Harry found his parents’ visits like sharing quarters with the hounds of hell. It was embarrassingly clear when the family attended services how little of Harry the congregation had seen. Harry had the Bible down, though. The wild-eyed revelations of Saint John the Divine were Scripture Harry had memorized as an insurance policy for whenever his father examined him about the condition of his soul or the imminence of Judgment Day. All the same, Harry’s every word and move were followed by eyes quick to catch any deviation from a norm that was alien to him. He didn’t remind Roger and Harriet of themselves. He preferred sandals to shoes, samurai to cowboys, raw fish to red meat. Harry didn’t bring home tow-haired friends to play with; he didn’t bring friends at all, because he wasn’t going to expose his parents to a gang that included the unwashed Kaga twins or a criminal-in-training like Tetsu. So Roger and Harriet were only too happy to accept an invitation to Fourth of July celebrations at the American embassy. The entire American community would be there. It would be like going home.

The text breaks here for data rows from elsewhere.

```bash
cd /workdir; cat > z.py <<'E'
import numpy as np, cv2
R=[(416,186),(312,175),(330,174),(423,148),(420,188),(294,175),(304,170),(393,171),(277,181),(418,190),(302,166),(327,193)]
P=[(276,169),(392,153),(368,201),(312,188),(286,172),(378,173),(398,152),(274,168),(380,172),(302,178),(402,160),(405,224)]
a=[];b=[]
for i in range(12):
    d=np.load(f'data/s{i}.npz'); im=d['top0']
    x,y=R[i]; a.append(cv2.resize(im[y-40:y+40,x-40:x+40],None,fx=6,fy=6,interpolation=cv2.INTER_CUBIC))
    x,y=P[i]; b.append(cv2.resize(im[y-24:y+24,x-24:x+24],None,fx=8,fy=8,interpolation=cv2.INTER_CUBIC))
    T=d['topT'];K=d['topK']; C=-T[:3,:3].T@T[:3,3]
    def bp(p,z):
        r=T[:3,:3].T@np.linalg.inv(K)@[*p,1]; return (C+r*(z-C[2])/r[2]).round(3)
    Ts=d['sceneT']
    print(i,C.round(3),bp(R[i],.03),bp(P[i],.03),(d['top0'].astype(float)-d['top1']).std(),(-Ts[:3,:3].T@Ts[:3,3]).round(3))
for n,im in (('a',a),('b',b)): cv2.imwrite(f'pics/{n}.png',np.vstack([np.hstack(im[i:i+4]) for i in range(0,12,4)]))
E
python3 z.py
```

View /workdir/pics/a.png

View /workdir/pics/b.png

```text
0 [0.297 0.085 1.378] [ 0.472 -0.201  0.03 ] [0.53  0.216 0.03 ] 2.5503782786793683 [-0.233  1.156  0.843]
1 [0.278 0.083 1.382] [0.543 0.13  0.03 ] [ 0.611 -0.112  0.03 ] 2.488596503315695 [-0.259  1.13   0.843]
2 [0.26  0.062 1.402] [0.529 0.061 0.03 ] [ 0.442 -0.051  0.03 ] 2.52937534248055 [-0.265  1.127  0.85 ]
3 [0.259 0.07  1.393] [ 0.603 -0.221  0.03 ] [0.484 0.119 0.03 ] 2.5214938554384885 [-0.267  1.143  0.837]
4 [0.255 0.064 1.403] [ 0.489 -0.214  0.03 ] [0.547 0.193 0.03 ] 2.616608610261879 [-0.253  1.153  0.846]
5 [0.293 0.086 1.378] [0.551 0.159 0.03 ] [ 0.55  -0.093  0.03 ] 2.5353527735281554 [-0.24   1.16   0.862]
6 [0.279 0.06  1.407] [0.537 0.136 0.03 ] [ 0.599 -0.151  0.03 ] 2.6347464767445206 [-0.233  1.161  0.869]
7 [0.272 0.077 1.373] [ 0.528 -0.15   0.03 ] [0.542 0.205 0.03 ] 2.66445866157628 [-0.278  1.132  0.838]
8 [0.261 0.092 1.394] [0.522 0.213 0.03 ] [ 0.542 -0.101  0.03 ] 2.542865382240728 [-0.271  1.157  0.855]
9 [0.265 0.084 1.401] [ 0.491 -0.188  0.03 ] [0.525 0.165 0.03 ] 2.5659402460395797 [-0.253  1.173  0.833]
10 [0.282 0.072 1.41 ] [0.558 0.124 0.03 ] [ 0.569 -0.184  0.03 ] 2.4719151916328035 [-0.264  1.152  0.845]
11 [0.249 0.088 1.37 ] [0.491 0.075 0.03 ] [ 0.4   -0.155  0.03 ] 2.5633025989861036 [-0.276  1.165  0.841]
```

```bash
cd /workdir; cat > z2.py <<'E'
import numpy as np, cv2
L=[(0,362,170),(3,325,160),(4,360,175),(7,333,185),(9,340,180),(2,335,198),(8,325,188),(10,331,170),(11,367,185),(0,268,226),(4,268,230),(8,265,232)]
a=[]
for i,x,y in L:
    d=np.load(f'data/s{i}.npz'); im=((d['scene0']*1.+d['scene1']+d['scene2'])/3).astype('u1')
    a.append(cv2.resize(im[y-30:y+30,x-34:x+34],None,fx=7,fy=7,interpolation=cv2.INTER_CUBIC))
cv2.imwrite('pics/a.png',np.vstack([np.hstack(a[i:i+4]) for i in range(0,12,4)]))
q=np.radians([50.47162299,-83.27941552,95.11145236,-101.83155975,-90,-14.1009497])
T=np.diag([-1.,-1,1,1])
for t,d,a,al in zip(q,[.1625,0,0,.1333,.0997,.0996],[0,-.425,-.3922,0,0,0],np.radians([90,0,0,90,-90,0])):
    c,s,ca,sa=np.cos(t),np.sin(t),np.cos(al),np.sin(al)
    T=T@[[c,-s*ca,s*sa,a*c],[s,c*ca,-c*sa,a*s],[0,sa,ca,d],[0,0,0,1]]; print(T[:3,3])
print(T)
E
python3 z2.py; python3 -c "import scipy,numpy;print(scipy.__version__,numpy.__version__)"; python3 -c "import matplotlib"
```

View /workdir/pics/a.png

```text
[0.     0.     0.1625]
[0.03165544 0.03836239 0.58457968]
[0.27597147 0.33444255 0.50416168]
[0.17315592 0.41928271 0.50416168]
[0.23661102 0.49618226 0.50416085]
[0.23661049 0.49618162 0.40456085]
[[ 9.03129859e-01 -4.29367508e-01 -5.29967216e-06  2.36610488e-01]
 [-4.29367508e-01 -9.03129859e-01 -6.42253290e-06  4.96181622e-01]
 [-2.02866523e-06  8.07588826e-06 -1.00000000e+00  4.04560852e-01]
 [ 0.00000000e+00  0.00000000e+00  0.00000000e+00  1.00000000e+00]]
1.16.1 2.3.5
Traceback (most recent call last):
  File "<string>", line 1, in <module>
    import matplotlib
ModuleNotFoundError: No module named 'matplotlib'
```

Came the Glorious Fourth, and the embassy garden was decorated with bunting and paper lanterns in red, white and blue. On the terraces, Japanese staff in kimonos with American-eagle crests set out tables of tea sandwiches, deviled eggs, cucumber salad, sweet pickles, angel food cake and lemonade. Adults followed a path edged in azaleas to join a champagne reception in the ambassador’s residence, a white clapboard house and porch that could have been found in Ohio. Outside, children were entertained by blindman’s buff and potato-sack races across the lawn.

“This is actually American territory, Harry,” Harriet said.

“We’re in Japan.”

“Yes,” Roger Niles said, “but legally an embassy is the territory of the country of the ambassador. The American ambassador runs things here.”

“The emperor rules all Japan.”

“Not here,” Roger said.

Harriet said, “You’re in America just as if you were standing at the Washington Monument. And look, American kids.”

Harry was miserable. All the other American children in Tokyo went to the American School. He didn’t know them and he didn’t want to know them. Dressed in a new suit and oxfords, he felt as if he were in disguise. Also, it was embarrassing to see how pleased his mother was to visit the embassy. She believed that the special events in life were like a sachet in a suitcase, it sweetened the clothes and didn’t make the luggage one bit heavier. Besides, after a year of traveling among strangers, it was a relief for her to be patriotic, to be an American among Americans. She squinted up to admire how the Stars and Stripes basked in the rays of descending sun. There were supposed to be fireworks in the evening and skits performed by the kids. What Harry was going to do, he wouldn’t say.